Etat-pivot ?
Je lis dans plusieurs articles du dernier « Défense Nationale » l’expression d’Etat-pivot.
1/ L’expression fait bien sûr référence aux grands classiques de la géopolitique, Mackinder et Spykman, qui avaient décelé, dans une approche géographique, des « zones pivot » qu’il fallait contrôler si on souhaitait dominer le monde.
L’expression d’Etat-pivot mérite d’être creusée, car sous l’apparence de son évidence, elle s’appuie sur des suppositions rien moins qu’évidentes.
2/ Sans regarder dans le dictionnaire, je définirait le pivot comme une pièce d’un mécanisme autour de laquelle s’articulent deux autres pièces qui autrement seraient indépendantes.
Il y a donc plusieurs fonctions dans le pivot :
- il réunit, en rendant dépendant ce qui ne l’était pas.
- il articule, c’est-à-dire qu’il provoque un mouvement contrôlé.
Un Etat pivot doit donc correspondre à ces qualités. Les pièces qu’il réunit seraient donc des ensembles géopolitiques qui autrement seraient indépendants. Et la liaison qu’il procure se fait toujours selon des variations contrôlées, on pourrait presque dire déterminées.
3/ Mais alors : y a-t-il des ensembles géopolitiques contigus qui pourraient être indépendants ? Peu probable, car la contiguïté de ces ensembles impose « mécaniquement » une zone intermédiaire.

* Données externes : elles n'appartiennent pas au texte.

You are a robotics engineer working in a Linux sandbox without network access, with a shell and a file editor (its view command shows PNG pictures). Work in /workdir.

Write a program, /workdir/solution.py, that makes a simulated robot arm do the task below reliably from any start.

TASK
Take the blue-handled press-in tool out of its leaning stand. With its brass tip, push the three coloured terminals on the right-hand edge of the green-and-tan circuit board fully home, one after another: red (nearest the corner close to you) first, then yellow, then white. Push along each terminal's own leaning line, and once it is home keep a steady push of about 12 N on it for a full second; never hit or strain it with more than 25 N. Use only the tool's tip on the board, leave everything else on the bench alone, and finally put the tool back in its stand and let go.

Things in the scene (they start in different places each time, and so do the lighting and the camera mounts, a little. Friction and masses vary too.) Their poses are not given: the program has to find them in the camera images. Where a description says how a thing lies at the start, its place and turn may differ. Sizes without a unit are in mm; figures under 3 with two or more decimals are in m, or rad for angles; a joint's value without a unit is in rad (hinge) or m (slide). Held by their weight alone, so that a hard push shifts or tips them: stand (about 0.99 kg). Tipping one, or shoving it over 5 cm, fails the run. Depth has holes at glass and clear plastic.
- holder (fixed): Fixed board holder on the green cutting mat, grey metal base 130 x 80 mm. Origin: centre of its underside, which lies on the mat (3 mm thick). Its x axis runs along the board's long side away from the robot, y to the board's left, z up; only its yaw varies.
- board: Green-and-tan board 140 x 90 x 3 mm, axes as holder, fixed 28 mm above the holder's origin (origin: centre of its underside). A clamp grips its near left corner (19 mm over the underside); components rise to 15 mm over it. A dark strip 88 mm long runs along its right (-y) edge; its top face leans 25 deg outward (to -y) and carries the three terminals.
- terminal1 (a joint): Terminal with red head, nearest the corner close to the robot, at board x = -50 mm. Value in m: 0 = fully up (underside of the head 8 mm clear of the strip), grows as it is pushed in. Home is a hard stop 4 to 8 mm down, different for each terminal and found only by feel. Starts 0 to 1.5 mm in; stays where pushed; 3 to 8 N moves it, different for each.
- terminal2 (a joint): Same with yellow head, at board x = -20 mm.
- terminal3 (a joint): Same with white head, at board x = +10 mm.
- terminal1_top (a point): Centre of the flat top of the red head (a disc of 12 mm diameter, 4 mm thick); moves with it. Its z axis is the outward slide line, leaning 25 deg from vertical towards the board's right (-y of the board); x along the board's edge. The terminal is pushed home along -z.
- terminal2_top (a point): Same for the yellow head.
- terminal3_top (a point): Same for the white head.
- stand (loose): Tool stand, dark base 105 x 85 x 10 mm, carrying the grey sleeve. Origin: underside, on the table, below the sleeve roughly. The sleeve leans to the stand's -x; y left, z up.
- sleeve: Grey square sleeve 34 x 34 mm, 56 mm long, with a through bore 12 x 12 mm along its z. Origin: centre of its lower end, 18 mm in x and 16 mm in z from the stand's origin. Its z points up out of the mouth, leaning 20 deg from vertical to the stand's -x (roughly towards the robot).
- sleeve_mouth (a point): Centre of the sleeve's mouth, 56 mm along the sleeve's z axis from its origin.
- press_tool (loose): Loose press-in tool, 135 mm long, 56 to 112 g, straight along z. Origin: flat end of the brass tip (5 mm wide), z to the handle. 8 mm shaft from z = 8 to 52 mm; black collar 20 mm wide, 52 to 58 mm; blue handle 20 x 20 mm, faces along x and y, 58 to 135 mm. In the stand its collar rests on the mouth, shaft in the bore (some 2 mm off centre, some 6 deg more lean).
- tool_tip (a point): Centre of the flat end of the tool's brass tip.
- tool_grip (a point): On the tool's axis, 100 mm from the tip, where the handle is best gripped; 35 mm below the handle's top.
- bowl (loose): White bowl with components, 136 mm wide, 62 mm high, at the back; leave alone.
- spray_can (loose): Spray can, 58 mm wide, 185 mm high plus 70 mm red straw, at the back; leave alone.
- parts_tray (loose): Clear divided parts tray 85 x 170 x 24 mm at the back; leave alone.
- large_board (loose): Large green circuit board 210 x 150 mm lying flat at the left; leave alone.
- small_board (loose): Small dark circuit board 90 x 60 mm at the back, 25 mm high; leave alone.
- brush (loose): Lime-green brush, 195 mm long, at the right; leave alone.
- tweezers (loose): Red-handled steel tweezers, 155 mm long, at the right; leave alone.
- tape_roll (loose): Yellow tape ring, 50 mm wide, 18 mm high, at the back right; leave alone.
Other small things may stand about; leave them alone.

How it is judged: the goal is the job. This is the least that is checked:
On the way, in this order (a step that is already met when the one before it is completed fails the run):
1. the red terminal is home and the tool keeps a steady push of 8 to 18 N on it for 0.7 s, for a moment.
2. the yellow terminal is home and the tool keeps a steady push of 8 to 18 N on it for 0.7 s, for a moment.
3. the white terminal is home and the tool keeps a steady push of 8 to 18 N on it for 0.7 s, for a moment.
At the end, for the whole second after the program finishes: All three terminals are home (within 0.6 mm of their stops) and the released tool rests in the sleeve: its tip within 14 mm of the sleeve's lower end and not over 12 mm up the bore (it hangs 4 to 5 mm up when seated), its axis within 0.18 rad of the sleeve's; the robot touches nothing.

On parlera de confins, on parlera d’Etat tampon. En fait, j’ai l’impression que « l’Etat pivot » est le nouveau nom pour « Etat tampon ».
4/ C’est là que vient la deuxième interrogation : les Etats tampons sont rarement uniques, l’intérêt des deux grands ensembles visant justement à constituer une série d’Etats tampons, dans un chapelet dont la granularité garantit la fonction d’intermédiaire contrôlable. L’Etat-tampon est forcément au pluriel, on parle des Etats tampons (comme ceux qu’on a créé en Europe orientale sur les décombres de l’Autriche-Hongrie).
L’Etat tampon existe à cause des puissances qui l’entourent, ce que ne suggère pas l’expression d’Etat pivot : en effet, dans ce cas, on a l’impression que c’est l’élément unique qui constitue l’âme du système. Un Etat pivot est unique. Ou plutôt, il est unique à articuler les deux ensembles en un « système ».
5/ Que dire alors quand, dans deux articles successifs, on parle de la Géorgie puis de l’Azerbaïdjan comme des « Etats-pivots » ?
Que l’expression a beau être en vogue, elle manque de précision malgré son apparente clarté. C’est un de ces « lieux communs » géopolitiques auxquels on ne réfléchit pas. Pas suffisamment, en tout cas.